HAMPIR bisa dipastikan sebagian
besar orang mengartikan “kebudayaan” sebagai “kesenian”, meskipun
sebenarnya kita semua memahami bahwa kesenian hanyalah bagian dari
kebudayaan. Hal ini tentulah karena kesenian memiliki bobot besar dalam
kebudayaan, kesenian sarat dengan kandungan nilai-nilai budaya, bahkan
menjadi wujud dan ekspresi yang menonjol dari nilai-nilai budaya.
Kebudayaan
secara utuh sebenarnya meliputi pola pikir atau mindset suatu
masyarakat (tentang segala perikehidupannya di masa lampau, masa kini
dan masa depan), yang banyak terekspresikan melalui aneka-ragam dan
aneka dimensi kesenian.
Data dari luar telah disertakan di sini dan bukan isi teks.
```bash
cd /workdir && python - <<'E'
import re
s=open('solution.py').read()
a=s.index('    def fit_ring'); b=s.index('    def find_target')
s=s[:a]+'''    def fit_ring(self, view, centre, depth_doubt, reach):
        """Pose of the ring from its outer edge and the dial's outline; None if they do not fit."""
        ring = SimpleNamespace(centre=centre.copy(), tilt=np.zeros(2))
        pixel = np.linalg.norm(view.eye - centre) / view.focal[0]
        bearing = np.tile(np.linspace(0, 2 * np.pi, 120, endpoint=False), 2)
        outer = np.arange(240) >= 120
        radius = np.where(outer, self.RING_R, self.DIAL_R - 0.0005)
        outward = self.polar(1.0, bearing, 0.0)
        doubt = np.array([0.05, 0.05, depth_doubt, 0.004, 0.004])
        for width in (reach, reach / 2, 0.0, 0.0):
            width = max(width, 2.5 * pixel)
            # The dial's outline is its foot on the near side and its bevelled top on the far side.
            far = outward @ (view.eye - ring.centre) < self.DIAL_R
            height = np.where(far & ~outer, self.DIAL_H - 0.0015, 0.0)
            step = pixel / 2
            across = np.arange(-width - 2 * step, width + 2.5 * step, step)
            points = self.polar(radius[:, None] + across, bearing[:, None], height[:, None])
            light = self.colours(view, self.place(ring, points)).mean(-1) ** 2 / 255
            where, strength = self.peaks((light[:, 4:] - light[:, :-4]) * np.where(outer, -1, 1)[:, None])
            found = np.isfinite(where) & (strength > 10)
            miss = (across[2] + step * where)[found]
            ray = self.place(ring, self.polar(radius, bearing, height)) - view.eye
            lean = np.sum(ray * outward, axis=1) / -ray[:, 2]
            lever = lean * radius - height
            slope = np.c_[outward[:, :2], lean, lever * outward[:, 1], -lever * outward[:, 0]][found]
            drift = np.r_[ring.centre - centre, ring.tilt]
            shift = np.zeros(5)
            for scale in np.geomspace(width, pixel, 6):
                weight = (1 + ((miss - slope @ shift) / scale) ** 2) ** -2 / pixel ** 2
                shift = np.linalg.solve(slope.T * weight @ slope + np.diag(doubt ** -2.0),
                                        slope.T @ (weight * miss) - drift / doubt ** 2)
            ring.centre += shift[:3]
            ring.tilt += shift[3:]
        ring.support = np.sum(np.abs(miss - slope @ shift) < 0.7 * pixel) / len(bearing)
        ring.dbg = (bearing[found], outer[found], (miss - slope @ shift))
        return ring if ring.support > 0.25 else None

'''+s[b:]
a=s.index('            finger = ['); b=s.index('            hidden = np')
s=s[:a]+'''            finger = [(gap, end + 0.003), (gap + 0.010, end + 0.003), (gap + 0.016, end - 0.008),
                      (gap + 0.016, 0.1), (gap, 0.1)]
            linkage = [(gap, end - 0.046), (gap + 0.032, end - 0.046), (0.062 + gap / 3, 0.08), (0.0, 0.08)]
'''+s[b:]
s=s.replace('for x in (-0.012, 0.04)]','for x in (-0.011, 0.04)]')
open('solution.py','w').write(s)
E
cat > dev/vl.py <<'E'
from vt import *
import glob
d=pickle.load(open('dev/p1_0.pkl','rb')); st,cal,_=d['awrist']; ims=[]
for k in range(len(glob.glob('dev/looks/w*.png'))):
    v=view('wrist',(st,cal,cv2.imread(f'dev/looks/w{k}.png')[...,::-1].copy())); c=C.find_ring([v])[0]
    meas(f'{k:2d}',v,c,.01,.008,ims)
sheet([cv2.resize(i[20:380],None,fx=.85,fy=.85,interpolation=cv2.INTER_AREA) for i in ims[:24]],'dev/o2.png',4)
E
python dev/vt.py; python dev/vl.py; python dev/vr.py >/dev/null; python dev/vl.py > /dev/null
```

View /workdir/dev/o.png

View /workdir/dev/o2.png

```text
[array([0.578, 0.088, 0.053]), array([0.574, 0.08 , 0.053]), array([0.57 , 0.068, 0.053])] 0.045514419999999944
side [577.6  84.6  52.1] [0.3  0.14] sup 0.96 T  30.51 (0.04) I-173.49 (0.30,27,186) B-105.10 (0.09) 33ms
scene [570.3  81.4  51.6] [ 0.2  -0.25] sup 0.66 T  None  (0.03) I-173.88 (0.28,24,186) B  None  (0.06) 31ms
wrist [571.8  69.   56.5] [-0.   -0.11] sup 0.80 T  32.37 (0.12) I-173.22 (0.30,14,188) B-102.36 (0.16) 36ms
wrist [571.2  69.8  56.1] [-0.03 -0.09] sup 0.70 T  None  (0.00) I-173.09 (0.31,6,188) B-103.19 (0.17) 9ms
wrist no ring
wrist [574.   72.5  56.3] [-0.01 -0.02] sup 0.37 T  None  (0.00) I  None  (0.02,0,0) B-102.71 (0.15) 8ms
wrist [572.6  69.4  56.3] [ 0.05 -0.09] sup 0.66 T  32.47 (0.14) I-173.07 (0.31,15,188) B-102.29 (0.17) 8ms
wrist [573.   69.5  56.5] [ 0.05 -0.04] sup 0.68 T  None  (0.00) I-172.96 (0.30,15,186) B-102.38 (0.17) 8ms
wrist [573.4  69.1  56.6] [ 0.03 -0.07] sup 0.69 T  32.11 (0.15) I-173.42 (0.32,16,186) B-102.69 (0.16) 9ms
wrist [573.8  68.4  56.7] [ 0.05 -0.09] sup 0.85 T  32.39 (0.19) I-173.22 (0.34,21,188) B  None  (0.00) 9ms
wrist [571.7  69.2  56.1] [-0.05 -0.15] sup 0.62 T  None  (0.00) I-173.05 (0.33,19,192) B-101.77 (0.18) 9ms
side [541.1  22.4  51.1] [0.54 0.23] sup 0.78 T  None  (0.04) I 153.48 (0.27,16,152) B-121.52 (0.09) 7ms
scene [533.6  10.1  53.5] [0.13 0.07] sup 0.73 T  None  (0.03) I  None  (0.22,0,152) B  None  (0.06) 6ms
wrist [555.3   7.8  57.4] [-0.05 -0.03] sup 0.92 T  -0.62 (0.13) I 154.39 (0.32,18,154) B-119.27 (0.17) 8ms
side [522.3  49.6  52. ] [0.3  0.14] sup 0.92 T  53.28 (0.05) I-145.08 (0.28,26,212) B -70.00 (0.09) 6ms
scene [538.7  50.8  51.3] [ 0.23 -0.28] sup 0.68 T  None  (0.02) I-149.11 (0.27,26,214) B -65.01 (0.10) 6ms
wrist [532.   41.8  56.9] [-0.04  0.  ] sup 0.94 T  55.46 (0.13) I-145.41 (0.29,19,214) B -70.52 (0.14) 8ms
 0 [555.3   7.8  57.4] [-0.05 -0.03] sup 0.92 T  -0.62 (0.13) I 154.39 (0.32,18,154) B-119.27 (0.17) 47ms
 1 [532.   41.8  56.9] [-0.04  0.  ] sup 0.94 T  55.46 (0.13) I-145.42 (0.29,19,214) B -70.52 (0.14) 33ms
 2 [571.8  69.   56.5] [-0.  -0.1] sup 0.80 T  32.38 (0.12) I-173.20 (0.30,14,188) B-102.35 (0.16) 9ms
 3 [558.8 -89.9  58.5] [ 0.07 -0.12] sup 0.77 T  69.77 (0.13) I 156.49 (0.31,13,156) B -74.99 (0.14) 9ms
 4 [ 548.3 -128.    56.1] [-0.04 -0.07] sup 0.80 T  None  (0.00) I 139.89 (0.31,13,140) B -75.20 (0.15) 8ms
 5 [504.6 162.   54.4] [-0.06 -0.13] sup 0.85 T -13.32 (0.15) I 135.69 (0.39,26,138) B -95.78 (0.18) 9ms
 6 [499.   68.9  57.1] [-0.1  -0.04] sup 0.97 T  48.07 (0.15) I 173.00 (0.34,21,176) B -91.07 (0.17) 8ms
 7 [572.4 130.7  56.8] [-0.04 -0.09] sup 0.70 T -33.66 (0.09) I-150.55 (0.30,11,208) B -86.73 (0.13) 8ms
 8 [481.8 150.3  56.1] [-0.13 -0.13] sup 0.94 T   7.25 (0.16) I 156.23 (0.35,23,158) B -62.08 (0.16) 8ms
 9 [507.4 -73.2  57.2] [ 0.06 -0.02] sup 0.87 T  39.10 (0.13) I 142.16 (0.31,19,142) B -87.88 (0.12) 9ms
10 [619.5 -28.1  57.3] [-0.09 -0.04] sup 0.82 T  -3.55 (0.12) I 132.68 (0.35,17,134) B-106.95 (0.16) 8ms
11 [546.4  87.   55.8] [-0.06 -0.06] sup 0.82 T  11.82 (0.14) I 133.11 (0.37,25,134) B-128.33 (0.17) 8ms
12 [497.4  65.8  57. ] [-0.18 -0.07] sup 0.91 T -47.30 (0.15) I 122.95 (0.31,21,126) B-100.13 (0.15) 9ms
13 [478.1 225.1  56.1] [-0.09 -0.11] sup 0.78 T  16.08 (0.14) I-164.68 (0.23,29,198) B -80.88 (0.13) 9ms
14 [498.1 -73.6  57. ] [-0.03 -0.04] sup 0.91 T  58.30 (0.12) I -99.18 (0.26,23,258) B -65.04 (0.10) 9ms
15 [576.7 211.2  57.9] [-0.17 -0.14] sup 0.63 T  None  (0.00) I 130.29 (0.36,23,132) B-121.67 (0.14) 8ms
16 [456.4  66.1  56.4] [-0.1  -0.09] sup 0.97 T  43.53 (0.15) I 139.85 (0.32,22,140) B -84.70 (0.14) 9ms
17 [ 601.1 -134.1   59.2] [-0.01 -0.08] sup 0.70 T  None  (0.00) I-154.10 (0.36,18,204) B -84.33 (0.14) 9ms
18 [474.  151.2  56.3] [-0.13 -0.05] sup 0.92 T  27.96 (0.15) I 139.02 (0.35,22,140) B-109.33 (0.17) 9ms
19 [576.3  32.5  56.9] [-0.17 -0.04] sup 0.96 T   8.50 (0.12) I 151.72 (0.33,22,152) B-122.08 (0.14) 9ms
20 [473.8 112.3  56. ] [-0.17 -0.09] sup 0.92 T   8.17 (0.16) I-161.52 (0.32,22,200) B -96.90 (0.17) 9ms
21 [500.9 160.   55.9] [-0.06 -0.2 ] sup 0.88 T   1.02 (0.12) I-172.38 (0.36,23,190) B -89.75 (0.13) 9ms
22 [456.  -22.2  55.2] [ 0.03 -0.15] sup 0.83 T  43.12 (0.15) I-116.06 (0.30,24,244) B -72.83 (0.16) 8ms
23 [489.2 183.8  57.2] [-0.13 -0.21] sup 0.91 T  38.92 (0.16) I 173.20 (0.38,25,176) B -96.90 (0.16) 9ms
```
Demikian pula, kesenian merupakan salah satu
wadah dominan untuk mengartikulasikan kebudayaan tak berwujud (intangible culture).
Seperti juga yang diutarakan Meutia Farida Hatta Swasono di Institut
Seni Indonesia Yogyakarta beberapa waktu lalu bahwa kemajuan kebudayaan
bangsa dan peradabannya membawa serta, dan sekaligus secara timbal-balik
dibawa serta, oleh kemajuan keseniannya.
Lalu bagaimana peranan kesenian tradisonal dalam konsep ketahanan budaya?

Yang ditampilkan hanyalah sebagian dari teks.